Racca Giovanni

The history

Giovanni Racca was born in Monasterolo di Savignano (Cuneo) on July 29, 1843. In 1886, he moved to Bologna, where he created the "Piano Melodico" brand of mechanical instruments that same year. Racca first presented the new type of instrument, which operated on folded cardboard music books with tunes and was called player piano at the International Music Fair in Bologna in 1888. The invention of G. Racca was awarded a medal at the Bologna Exhibition in 1892, a gold medal at the World Exhibition in Liège in 1905, and an honorary diploma at the World Exhibition in Milan in 1906.

Indeed, the products of "Piano Melodico" were unique. Unlike contemporary mechanical instruments, the melodies were encoded on folded cardboard music books, not on pinned metal cylinders. This innovation greatly increased their musical reproduction capabilities. At first, "Piano Melodico" created musical devices with readers for forty-eight notes, and then the number of levers was increased to seventy-three. Giovanni Racca was no stranger to experiments: for example, he launched the Verdi model, an electric vertical version of the instrument with two additional apertures to enhance the expressiveness of sound.

To surprise the public, Racca constantly released new on folded cardboard music books with recordings of popular musical works. During the company's existence, about two thousand five hundred compositions were recorded, and the repertoire was huge: one could find encoded programmes of waltzes, polkas, mazurkas, gavottes, tarantellas, oriental music, folk songs from Hungary, Poland, Spain, Scotland, Holland and Russia, arrangements of symphonic works, oratorios, arias from operas and operettas, and comic couplets.

The customers of Giovanni Racca were representatives of the European highest aristocracy. Princess Letizia and Prince Danilo of Montenegro, Queen Elena of Italy and Albania, Duchess Maria Letizia Bonaparte of Aosta, and Queen Mother Margherita of Savoy all owned mechanical musical instruments. But it was not all the time that player pianos were permanently displayed in the halls of aristocratic palaces: when Prince Luigi Amedeo, Duke of Abruzzi, was preparing an expedition to the North Pole, he ordered that an instrument created in the workshop of Racca should be installed on board his ship, the Stella Polare (Polar Star). In 1906, the famous Italian poet and classical philologist Giovanni Pascoli also acquired a player piano.

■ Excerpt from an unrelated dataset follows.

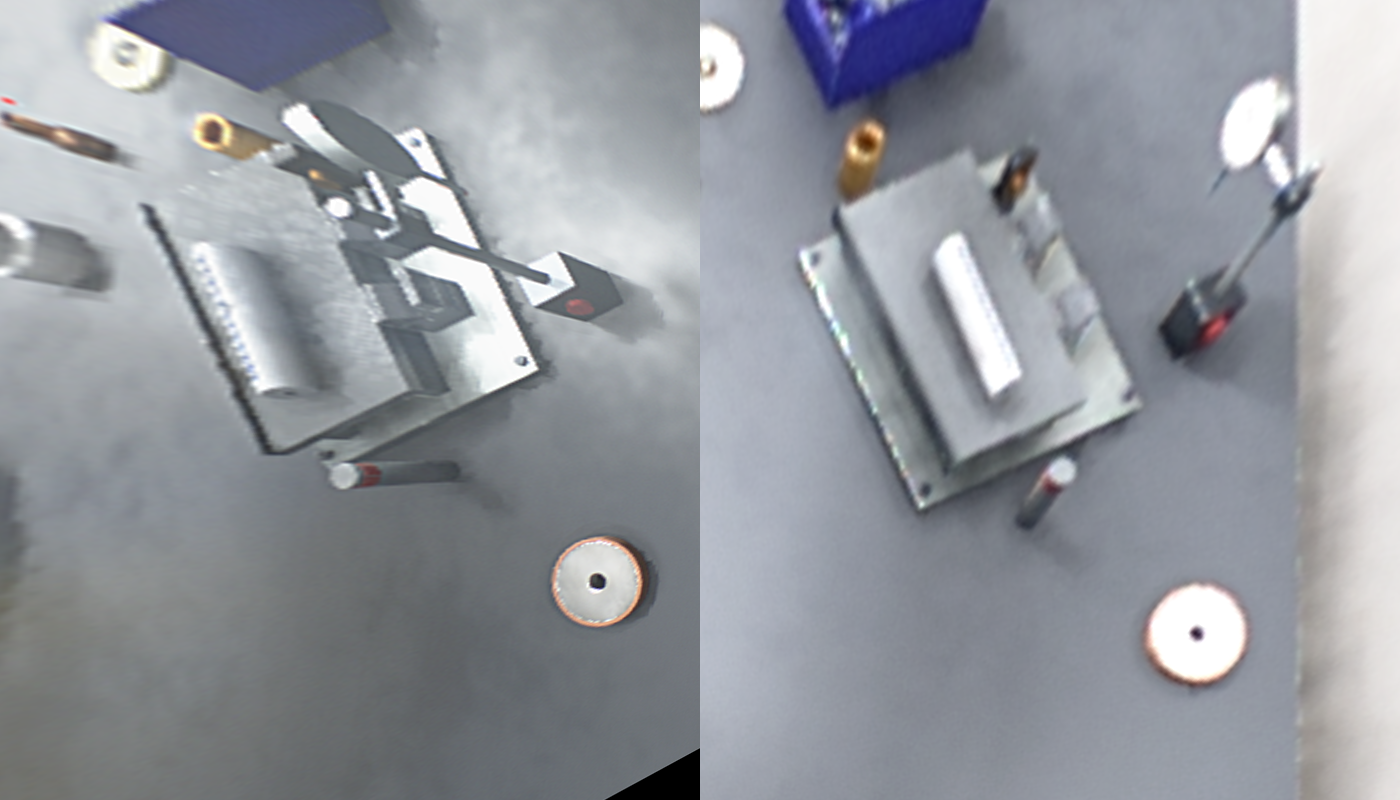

Giovanni Racca died on May 18, 1902, in Bologna, but his company continued to operate until 1927, under the management of his son Giuseppe. The younger son of Giovanni Racca, Carrado, moved to Rome, where he became a famous theatre and film actor.
"Piano Melodico" was closed in 1927, due to the gradual decline in interest in player pianos. Nevertheless Giovanni Racca is still remembered in Italy, where a square in the town of Longiano in the Emilia-Romagna region was named after the inventor.